According to the Financial Times, Huawei is rapidly constructing three semiconductor manufacturing bases in the Guanlan area of Shenzhen, one of which will be directly operated by Huawei, aimed at producing 7nm smartphone chips and Ascend series AI processors. This marks Huawei’s first foray into the high-end chip self-production sector, targeting the technological monopoly of international giants such as NVIDIA, ASML, SK Hynix, and TSMC.
Since the U.S. sanctions in 2019 cut off Huawei’s access to advanced chips, this tech giant has accelerated its layout of the entire semiconductor industry chain. This significant project has not only received financial support from the Shenzhen municipal government but has also formed an “invisible alliance” with partner companies SiCarrier and SwaySure to share technology and resources. Satellite images show that the three factories have made rapid construction progress since breaking ground in 2022, reflecting China’s urgent demand and firm determination in the semiconductor localization process.

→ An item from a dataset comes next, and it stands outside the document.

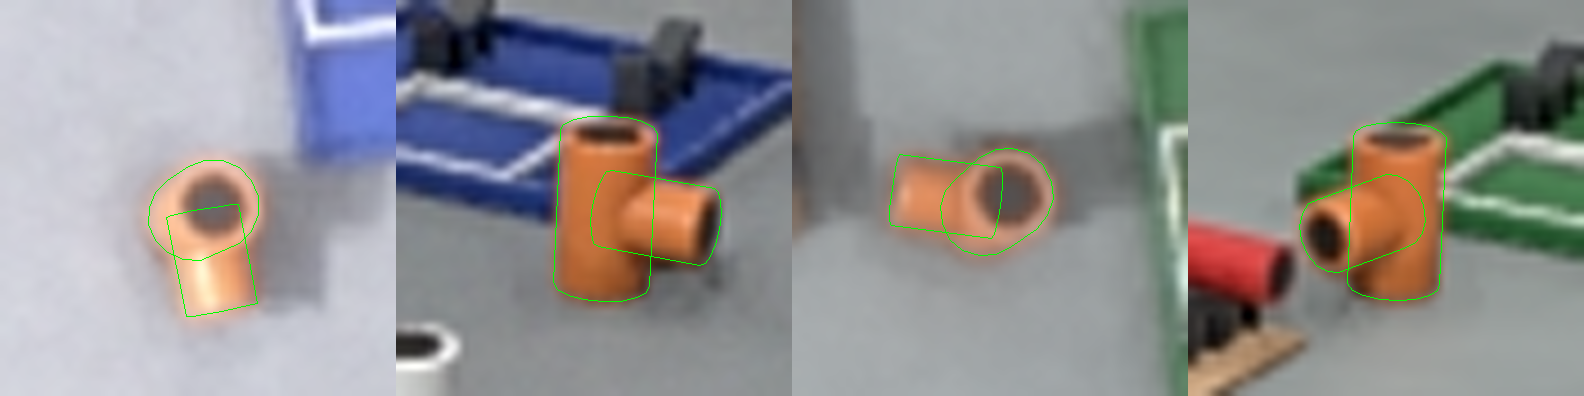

Technical Path: Bypassing EUV Restrictions, Breakthroughs and Limitations of DUV Technology
Huawei has chosen the 7nm process as a point of technological breakthrough. Although this node is not the industry’s cutting-edge level (TSMC has already achieved mass production of 4nm processes and is planning for 1.6nm technology), it still holds significant strategic importance in the fields of AI and 5G. Due to U.S.-led export control policies prohibiting ASML from selling EUV lithography machines to China, Huawei has had to rely on DUV lithography machines and employ multiple exposure techniques to achieve the 7nm process. Previously, SMIC used this method to produce chips for Huawei’s Mate 60 Pro, but this approach has issues such as high costs, low yield, and difficulties in scaling up production.
It is noteworthy that Huawei’s factories are likely to adopt a similar technical solution to SMIC’s “modified DUV + multiple exposure” approach, combined with domestic equipment (such as Shanghai Micro Electronics’ 28nm lithography machine), gradually replacing imported equipment. However, the lack of EUV technology will severely restrict its pace of development towards more advanced processes. Moreover, the recent ban on ASML’s NXT:2050i/2100i DUV lithography machines has further complicated Huawei’s equipment acquisition.
Policy and Industry Synergy: The “Chinese Model” Under a National System
The financial injection from the Shenzhen municipal government and Huawei’s vertical integration strategy vividly illustrate the characteristics of China’s semiconductor industry development under a national system. Huawei not only builds its own wafer fabs but also vigorously supports upstream and downstream enterprises through investments and technology sharing. For instance, SwaySure focuses on memory chips, while SiCarrier specializes in equipment development, thus forming a complete industrial chain ecosystem covering chip design, manufacturing, and packaging/testing. This model is quite similar to Samsung’s “vertical integration” strategy before U.S. sanctions, with the core goal of reducing dependence on external supply chains.
Additionally, the rapid rise of Chinese memory company ChangXin Storage (expected to reach a DRAM capacity of 300,000 wafers/month by 2025) also provides strong localized supply chain support for Huawei, effectively reducing reliance on South Korean companies like SK Hynix.
Questions and Challenges: Technological Gaps and Commercialization Issues
Despite Huawei’s ambitious plans in semiconductor manufacturing, there are still many doubts about its capabilities:
- Experience Shortcomings: Huawei has primarily focused on chip design (such as the Kirin series) and lacks practical experience in wafer fab operations, while competitors like TSMC and Samsung have been deeply entrenched in this field for decades.
- Cost and Yield: The cost of DUV multiple exposure processes is 30%-50% higher than that of EUV, and there are significant challenges in improving yield, which may adversely affect the market competitiveness of the products.
- International Competitive Pressure: TSMC’s 4nm factory in the U.S. has already begun production, and it plans to launch 1.6nm technology by 2026; Intel is also accelerating its 14A process to regain its leading position in manufacturing technology.
Global Impact: Restructuring the Semiconductor Geopolitical Landscape
If Huawei’s self-sufficiency attempts succeed, it will significantly shake the U.S.-dominated semiconductor technological hegemony. Its Ascend 910D chip is positioned against NVIDIA’s H100, and if performance meets expectations, it will greatly alleviate China’s AI industry’s dependence on U.S. technology. In the long run, China is expected to form a “DUV + domestic equipment + self-developed processes” alternative path, standing in competition with the EUV technology system dominated by the West.
However, this process is fraught with risks and challenges: the U.S. may further escalate sanctions, restricting the supply of critical materials (such as photoresists); the patent barriers of technology oligopolies like ASML may also become significant obstacles to Huawei’s development. Whether Huawei can find the best balance between technological breakthroughs and commercialization will directly determine the future direction of China’s semiconductor industry.